Posted in * Religion News & Commentary, Other Churches, Other Faiths, Roman Catholic, Theology

6 comments on “Vatican, Bishops investigating Georgetown theologian Phan

  1. John A. says:

    In contemporary society love is a feeling and religion is a feeling of spirituality. In that sense anything that makes one feel spiritual is valid.

    Our job is to communicate God’s sacrificial love for all people and his desire for us to follow his example. Feelings are a byproduct not a goal.

  2. Violent Papist says:

    My first thought upon hearing this news was that this is going to be a blockbuster academic brouhaha – a titanic struggle between the values of the Catholic academy versus the overwhelming secular academy’s insistence on “free inquiry,” with the future of Georgetown and all other major Catholic institutions hanging in the balance. But then, I realized that the issue has nothing to do with sex, so almost no one will give a flying fig over the fate of Father Phan.

  3. deaconjohn25 says:

    The interesting question is the roll of who judges the product of a Christian theologian. Outside the Catholic Church it is basically public opinion or the approval of one’s acadamic buddies. In the Catholic Church it is the successors to the apostles (the bishops) and the successor to St. Peter (the pope).
    This creates a conflict with the academic wizards who claim the right to be the sole arbiters of whether a theologian is actually teaching Christian orthodoxy and should keep his title and position. In otherwords the academic world is organized on the Protestant principle and it is clear that the various academic organizations use “academic freedom” as a tool to infect the Catholic Church with heresies they approve of.

  4. rob k says:

    No. 3 – Maybe many bishops and priests approve of Fr. Phan’s “heresies”.

  5. Wilfred says:

    #4 Rob – Only the Phanatics.

  6. Bob from Boone says:

    Ah, yes, they like to pick on former presidents of the Catholic Theological Society of America. I attend one of their meetings, when Charlie Curran was given an award (he who was driven out of his Catholic University position) with lavish praise.
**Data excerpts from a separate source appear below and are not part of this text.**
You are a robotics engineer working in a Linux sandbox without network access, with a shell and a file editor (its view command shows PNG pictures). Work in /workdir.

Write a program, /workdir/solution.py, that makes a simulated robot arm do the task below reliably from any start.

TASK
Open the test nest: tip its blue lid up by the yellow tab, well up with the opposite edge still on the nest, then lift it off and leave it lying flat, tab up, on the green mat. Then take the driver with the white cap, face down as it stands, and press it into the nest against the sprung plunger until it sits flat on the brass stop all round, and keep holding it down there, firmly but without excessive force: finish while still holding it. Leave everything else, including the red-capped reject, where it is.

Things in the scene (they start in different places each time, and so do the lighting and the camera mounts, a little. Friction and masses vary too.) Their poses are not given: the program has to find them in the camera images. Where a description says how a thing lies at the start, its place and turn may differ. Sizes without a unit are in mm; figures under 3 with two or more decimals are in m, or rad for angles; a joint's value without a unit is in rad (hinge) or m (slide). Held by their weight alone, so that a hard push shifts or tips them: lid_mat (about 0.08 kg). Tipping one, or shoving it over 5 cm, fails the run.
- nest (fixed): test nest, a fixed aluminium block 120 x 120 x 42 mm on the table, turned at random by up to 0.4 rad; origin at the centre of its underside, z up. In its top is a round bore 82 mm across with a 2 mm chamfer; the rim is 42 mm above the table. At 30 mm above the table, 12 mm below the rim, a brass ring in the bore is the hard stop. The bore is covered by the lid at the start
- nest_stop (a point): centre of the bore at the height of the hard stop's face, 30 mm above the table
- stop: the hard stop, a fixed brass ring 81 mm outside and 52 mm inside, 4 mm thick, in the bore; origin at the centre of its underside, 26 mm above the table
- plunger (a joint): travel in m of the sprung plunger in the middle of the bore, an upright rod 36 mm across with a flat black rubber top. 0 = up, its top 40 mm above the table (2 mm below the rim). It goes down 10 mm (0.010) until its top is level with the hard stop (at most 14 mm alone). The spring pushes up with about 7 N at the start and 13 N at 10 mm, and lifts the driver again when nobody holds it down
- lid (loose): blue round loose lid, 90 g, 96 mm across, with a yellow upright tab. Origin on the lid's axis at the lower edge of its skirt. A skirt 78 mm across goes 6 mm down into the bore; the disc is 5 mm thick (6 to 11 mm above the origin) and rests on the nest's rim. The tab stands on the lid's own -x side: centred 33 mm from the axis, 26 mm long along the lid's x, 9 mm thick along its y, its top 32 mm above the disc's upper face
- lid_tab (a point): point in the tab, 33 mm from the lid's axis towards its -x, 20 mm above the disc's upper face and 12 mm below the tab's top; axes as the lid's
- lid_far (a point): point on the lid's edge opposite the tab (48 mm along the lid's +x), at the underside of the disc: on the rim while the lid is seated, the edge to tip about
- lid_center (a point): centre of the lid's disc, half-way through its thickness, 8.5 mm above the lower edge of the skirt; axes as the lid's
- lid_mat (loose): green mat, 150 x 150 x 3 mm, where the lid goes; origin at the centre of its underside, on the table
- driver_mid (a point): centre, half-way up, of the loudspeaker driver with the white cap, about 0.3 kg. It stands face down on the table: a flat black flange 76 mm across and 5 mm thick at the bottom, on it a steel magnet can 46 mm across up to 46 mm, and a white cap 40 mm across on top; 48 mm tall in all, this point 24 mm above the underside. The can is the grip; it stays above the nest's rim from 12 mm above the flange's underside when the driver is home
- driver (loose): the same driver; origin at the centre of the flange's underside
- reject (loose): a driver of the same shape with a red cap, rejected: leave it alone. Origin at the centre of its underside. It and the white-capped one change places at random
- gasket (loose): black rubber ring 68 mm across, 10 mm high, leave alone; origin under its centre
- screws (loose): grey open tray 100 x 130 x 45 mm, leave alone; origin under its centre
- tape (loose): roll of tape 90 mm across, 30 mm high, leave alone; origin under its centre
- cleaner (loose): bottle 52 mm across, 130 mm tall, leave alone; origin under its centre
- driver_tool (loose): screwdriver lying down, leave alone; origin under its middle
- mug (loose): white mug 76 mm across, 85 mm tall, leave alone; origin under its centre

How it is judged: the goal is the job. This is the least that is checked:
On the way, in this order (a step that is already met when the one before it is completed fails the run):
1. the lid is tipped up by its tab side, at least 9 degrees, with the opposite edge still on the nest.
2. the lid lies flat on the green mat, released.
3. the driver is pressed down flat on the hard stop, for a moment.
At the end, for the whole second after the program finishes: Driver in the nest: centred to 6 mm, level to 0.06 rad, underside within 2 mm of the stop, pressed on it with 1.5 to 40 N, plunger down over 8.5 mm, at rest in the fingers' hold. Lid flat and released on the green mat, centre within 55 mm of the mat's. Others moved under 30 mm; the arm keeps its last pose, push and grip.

I suspect that Phan will some day be honored for his contributions to advancing theological discourse.

    If things go true to form, first Phan will be criticized, then the criticism will be modified, then it will be muted, then the points at issue will be forgotten, and Phan will continue to think and write. So often the curia types in Rome are so far behind theological discourse that they begin to feel they’ve gone too far and end up backtracking at some point. We’ll see if Benedict tells them to keep the pressure on.